The Republic is also attractive from a customs and trade perspective. “Ireland has proved to be a stepping stone to Europe for many US companies looking to expand their sales into the EU Single Market, with its approximately 460 million customers,” says Carol Lynch, partner in BDO’s customs and international trade services department.

Importing into the EU on a member state by member state basis can be a complex operation, with 27 different customs authorities, 27 customs systems and a myriad of languages and brokers to contend with.
“Using Ireland, however, as a first step into Europe allows companies to import into one member state, clear customs here in Ireland, and then have full access to the EU without further customs requirements,” Lynch points out. “Internally VAT may still need to be accounted for, but this simplifies the process.”
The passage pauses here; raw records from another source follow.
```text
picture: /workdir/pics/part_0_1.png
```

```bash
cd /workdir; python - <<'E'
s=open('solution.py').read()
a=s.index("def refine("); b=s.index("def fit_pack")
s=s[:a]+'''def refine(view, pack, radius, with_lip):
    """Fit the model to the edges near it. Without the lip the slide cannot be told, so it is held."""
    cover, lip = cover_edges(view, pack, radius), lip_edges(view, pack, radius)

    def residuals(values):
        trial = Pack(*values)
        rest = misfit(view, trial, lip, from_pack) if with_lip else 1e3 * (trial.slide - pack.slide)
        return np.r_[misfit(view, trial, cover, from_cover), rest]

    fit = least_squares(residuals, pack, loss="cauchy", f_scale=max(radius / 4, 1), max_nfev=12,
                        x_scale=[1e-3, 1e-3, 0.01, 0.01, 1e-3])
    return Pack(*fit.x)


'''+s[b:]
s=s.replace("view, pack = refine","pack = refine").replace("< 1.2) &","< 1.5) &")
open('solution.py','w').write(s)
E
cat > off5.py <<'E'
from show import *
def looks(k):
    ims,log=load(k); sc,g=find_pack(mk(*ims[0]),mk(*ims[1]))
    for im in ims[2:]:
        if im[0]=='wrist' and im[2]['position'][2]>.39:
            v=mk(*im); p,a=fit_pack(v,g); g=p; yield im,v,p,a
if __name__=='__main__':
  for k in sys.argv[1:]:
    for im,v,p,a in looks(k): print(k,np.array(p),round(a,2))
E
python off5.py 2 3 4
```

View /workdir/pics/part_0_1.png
Indeed, it is about to become even simpler in coming years as the EU focuses on a single customs clearance system which will allow companies to physically import into any member state but make one customs declaration through their head office.
“Therefore, for companies established in Ireland, the logistical operation may become easier notwithstanding, again, import VAT requirements,” says Lynch.
Along with access to the Continent, Ireland is also ideally placed as an access point for sales into Britain, she points out.
“Added to this is the fact that Europe increasingly demands a company have a presence in Europe to access the market. Without such a presence it is almost impossible to engage a clearance agent to act on your behalf. If you are not established here, then the clearance agent has to take on joint and several liability which is not something most agents will do.”
Along with this there is, in many industries, a requirement for an EU representative to ensure compliance with EU health and safety requirements. For example, to import beauty products into the bloc you will need a “responsible person”, with an EU address, who must maintain at their address the relevant product safety files.
Finally come all the various EU regulations around sustainability and the import requirements relating to CBAM – the EU’s carbon border adjustment mechanism – deforestation and packaging laws.
“Again, it is easier to deal with one country on those issues and, in particular for US companies, an English-speaking country,” says Lynch.
“Ireland has as a result built a strong reputation as a leading jurisdiction in which to scale internationally. Ease of doing business, political stability, EU and euro zone membership and a highly educated, flexible and productive talent pool, alongside a favourable tax regime, tend to be the areas that score highly in any international comparisons that are conducted.
“Familiarity of language, laws and local customs can go a long way to making a success of doing business internationally.”